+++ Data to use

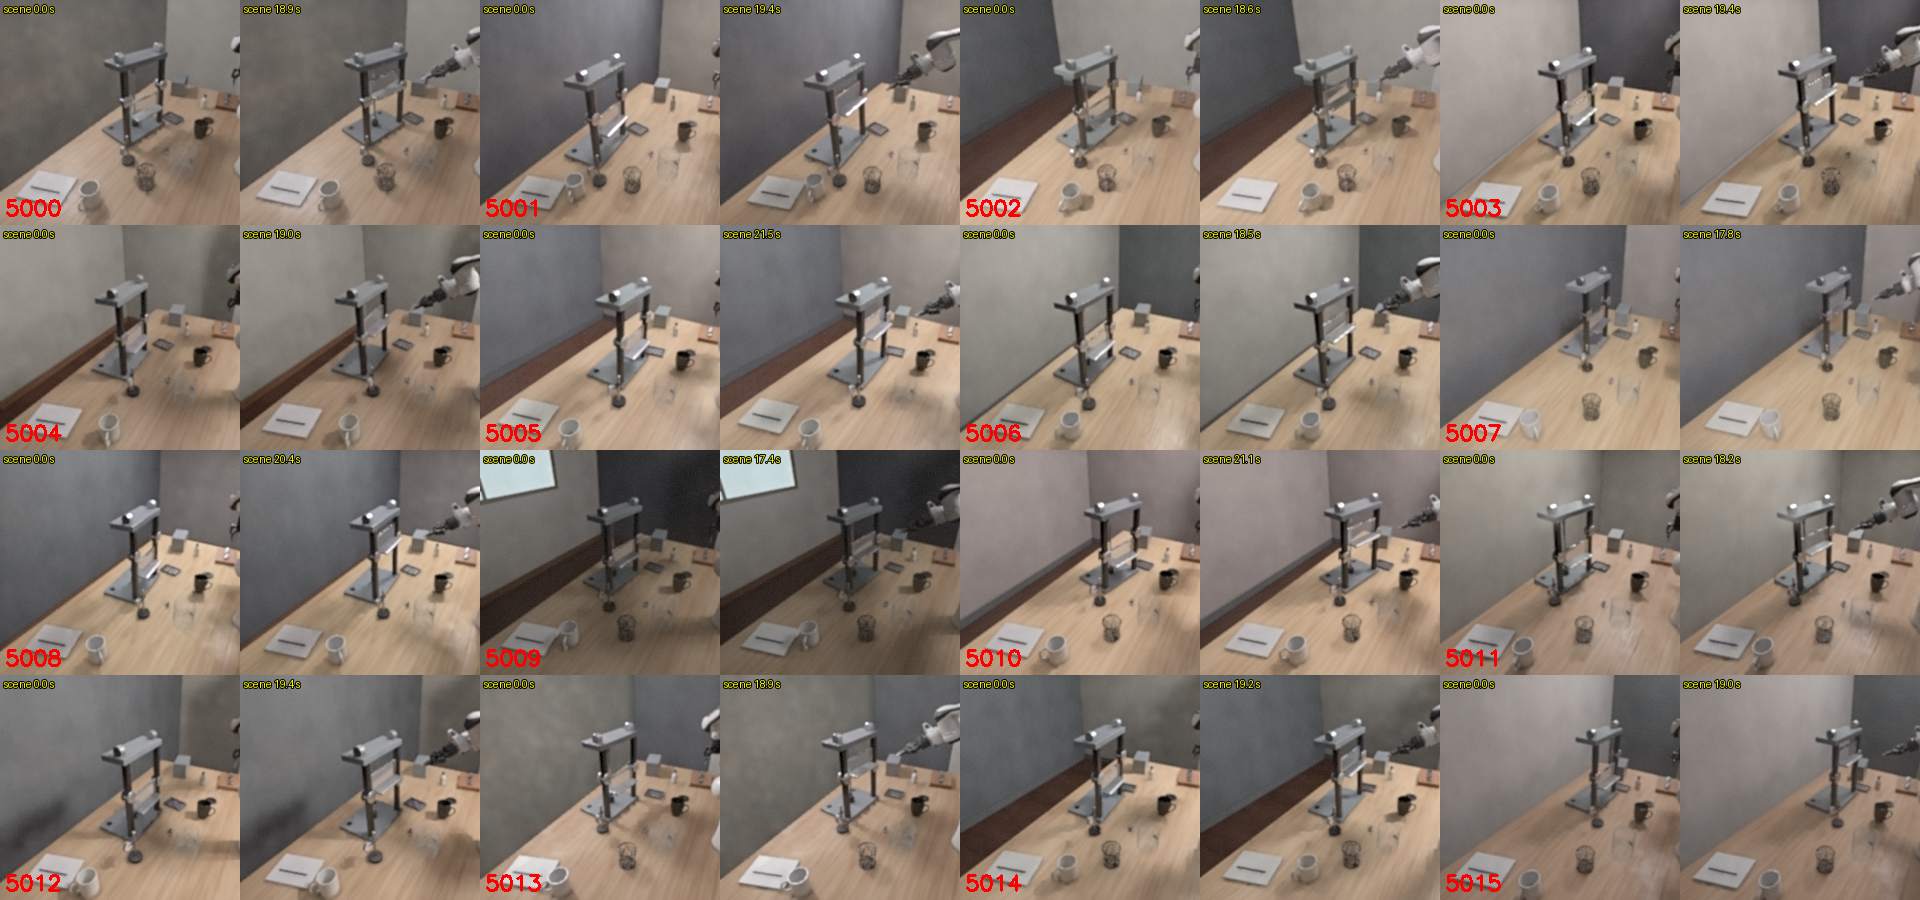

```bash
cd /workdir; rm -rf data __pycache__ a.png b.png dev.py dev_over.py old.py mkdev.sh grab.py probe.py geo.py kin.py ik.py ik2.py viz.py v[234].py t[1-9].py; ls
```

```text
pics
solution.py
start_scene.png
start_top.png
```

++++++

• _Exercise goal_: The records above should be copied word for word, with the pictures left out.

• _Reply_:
```bash
cd /workdir; rm -rf data __pycache__ a.png b.png dev.py dev_over.py old.py mkdev.sh grab.py probe.py geo.py kin.py ik.py ik2.py viz.py v[234].py t[1-9].py; ls
```

```text
pics
solution.py
start_scene.png
start_top.png
```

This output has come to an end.